Subprime Calculus: Citi, UBS Losers; Goldman, Deutsche Winners

According to Bloomberg, there was a banking confessional of sorts in Parliament:

Citigroup Inc., the biggest U.S. bank by assets, lost more money than it made from financial instruments based on U.S. subprime mortgages, a senior company executive said in a meeting at the British Parliament.

William Mills, chief executive officer of Citigroup’s markets and banking division in Europe, said his bank had suffered “reputational damage” from the fallout even though the New York-based company had made “adequate disclosures” to customers who were trading subprime-related securities including collateralized debt obligations.

“Our losses greatly exceeded the profits we made in this field over several years,” Mills said at a hearing of the Treasury Committee today.

Citigroup has been without a CEO since Charles O. “Chuck” Prince III quit last month after the bank announced $8 billion to $11 billion of writedowns on mortgage investments. That may cut fourth-quarter profit by up to $7 billion, the bank said. The company is searching for a new CEO and the candidates include Vikram Pandit, head of Citigroup’s subprime division.

“The end buyers of these instruments were sophisticated institutions that were given the opportunity to review the documents associated with them,” Mills said. “We’ve taken our fair share of losses on this.”

Jeremy Palmer, who runs UBS AG’s investment banking unit in Europe, the Middle East and Africa, told the committee Switzerland’s biggest bank probably also lost more than it made.

Gerald Corrigan, the managing director in charge of risk management at Goldman Sachs Group Inc., said that his bank had fared better than Citi.

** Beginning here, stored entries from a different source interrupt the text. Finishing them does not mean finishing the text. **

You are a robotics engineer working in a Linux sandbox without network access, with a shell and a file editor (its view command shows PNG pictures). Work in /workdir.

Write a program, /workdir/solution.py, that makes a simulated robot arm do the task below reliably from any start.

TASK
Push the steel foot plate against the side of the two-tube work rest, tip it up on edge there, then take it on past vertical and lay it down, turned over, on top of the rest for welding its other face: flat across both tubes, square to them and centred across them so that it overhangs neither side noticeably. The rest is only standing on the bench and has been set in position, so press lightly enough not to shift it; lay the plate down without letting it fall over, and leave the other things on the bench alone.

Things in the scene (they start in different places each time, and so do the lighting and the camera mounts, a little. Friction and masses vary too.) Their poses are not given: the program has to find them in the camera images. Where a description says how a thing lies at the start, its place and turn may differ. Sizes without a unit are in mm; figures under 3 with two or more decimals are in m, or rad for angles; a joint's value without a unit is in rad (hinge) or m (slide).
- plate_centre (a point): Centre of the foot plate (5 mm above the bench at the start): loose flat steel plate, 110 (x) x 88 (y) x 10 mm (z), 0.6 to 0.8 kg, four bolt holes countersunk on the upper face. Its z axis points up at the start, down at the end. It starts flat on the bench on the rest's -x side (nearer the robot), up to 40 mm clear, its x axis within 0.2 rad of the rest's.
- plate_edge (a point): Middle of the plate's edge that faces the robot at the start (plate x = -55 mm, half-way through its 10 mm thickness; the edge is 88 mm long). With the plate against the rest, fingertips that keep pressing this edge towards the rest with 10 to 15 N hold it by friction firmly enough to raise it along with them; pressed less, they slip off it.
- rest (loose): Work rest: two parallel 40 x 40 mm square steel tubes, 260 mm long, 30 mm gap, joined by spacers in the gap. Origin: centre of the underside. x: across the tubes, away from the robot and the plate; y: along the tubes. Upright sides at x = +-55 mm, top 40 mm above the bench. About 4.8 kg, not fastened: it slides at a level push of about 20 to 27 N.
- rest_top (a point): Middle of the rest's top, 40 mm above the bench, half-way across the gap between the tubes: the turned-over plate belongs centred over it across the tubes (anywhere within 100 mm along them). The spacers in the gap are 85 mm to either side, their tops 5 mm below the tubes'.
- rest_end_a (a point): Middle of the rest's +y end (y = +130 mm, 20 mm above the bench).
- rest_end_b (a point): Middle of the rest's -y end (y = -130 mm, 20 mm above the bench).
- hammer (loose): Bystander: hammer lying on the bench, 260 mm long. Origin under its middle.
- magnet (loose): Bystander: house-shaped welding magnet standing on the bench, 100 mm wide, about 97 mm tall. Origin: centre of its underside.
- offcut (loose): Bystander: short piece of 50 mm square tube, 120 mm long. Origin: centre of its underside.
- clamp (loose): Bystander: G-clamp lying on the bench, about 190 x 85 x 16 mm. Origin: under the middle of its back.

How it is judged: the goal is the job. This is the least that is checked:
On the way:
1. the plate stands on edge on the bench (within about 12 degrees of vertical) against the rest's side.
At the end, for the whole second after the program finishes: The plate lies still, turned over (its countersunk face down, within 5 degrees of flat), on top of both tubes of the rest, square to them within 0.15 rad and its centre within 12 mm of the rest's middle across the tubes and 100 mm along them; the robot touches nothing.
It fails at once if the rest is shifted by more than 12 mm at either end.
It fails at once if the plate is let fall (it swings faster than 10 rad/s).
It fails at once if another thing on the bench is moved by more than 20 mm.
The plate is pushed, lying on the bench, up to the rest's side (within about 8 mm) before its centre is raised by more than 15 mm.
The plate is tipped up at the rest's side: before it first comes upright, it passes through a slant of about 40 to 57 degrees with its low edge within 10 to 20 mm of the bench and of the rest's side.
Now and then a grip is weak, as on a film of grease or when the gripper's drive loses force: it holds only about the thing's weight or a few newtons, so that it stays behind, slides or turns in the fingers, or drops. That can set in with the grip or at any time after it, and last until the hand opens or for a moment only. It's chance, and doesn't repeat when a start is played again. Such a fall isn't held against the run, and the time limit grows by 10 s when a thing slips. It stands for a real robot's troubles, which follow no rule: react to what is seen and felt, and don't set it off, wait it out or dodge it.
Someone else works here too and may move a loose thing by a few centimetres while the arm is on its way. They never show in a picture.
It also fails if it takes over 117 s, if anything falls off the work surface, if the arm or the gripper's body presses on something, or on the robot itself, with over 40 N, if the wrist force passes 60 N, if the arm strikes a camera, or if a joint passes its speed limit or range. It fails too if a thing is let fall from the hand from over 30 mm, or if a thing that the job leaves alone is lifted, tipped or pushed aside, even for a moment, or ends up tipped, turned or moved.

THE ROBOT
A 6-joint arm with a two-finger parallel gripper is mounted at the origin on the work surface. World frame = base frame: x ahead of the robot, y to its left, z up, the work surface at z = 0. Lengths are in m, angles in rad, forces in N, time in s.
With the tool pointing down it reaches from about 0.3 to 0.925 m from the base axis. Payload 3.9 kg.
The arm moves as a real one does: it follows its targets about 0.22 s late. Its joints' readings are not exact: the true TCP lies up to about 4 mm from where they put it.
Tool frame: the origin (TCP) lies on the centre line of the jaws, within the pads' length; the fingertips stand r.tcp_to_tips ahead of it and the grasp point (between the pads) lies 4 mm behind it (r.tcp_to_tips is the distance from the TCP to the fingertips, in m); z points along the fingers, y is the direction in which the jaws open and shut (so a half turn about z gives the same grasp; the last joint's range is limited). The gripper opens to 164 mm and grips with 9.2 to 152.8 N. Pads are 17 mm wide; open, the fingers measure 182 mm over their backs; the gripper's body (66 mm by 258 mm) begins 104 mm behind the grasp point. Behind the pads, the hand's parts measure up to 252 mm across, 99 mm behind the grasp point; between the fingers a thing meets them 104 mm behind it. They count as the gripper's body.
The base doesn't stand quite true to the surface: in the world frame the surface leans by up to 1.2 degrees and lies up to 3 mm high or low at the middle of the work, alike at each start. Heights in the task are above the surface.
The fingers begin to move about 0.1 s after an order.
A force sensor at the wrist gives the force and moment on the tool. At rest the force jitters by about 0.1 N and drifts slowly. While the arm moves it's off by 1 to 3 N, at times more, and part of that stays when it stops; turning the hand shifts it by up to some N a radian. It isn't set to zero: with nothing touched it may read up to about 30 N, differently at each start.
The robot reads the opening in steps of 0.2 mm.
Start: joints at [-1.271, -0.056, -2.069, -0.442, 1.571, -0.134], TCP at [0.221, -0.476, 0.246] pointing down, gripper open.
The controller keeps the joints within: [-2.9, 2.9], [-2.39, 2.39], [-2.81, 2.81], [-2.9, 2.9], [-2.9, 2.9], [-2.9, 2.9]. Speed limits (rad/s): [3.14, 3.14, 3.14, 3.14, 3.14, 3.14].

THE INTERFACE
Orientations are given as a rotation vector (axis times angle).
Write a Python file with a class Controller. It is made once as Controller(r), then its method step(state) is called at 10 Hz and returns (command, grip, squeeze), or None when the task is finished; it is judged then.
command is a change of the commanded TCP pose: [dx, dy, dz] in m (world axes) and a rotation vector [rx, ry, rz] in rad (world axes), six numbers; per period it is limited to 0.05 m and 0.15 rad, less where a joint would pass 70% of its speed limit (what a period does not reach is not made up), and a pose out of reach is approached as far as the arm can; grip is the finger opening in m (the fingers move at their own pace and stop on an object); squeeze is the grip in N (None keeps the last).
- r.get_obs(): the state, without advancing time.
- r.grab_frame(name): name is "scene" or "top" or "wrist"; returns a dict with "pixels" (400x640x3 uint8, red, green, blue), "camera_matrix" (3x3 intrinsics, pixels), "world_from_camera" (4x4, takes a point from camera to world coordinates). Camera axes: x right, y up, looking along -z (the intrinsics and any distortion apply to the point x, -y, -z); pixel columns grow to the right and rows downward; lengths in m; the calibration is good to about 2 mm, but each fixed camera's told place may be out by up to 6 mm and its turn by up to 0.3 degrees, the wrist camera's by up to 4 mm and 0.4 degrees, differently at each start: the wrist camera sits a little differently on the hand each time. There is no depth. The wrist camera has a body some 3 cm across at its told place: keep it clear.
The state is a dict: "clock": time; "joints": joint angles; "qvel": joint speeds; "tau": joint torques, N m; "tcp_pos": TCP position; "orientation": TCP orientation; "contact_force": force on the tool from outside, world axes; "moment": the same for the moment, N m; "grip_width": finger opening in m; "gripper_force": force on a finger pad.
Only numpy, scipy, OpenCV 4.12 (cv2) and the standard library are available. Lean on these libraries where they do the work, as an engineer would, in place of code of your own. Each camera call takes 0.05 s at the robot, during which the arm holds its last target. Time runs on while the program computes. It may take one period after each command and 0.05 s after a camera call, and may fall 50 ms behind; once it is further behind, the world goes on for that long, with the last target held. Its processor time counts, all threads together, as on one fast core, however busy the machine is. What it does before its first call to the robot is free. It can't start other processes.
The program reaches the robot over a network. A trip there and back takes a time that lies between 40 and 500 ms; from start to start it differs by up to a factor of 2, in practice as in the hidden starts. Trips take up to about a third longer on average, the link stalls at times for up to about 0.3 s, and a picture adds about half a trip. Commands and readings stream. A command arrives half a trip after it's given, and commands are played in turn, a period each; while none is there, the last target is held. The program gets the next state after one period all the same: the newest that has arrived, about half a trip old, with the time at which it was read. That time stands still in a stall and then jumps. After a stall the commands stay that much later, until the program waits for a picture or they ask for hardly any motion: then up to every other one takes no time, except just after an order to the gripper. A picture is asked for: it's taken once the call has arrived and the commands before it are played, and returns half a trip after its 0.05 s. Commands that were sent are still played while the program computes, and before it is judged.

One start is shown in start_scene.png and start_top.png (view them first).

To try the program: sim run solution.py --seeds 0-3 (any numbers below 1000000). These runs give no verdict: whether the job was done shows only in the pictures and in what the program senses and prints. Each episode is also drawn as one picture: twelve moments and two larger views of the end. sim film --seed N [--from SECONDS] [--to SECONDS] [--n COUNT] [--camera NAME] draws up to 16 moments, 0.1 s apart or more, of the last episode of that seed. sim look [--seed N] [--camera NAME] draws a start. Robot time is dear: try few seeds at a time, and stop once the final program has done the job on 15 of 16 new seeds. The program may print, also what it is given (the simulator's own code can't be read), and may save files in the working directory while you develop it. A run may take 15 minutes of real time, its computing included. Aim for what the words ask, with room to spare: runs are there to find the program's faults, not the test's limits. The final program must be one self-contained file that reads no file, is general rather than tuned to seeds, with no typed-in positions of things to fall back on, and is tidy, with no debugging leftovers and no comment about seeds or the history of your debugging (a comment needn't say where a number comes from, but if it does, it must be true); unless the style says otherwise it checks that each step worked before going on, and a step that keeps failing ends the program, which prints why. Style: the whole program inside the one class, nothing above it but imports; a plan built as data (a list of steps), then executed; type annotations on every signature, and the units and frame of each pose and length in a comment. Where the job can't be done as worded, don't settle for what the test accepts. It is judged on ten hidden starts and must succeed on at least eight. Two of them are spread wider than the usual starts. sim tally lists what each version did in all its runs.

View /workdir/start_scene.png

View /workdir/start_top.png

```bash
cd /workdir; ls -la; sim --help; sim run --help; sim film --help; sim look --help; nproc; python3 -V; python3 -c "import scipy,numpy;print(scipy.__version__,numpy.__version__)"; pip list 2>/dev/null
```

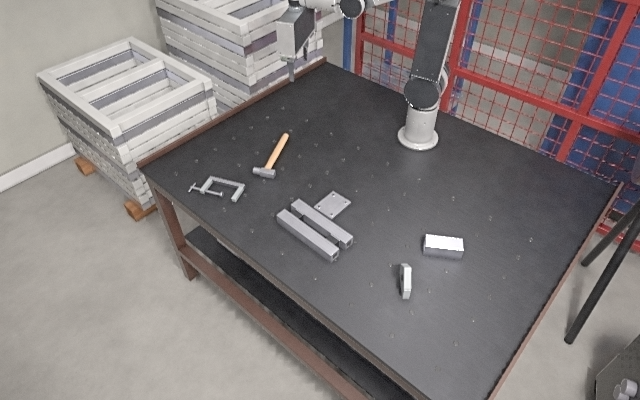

“On balance, we probably made money,” Corrigan told lawmakers. “We have had a measure of success in hedging some of our exposure.”

Corrigan said that disruptions akin to the subprime crisis could happen again even if bankers devote “relentless energy” towards preventing them.

“It is the nature of things, sad but true, that these periodic disruptions will occur,” he said. “We have to be honest enough to recognize that as hard as we work at this, sometime in the future another surprise will occur.”

“Mistakes were made, there is no question about that,” said Corrigan.

Deutsche Bank probably made more money from marketing CDOs than it lost, said Charles Aldington, chairman of its London unit.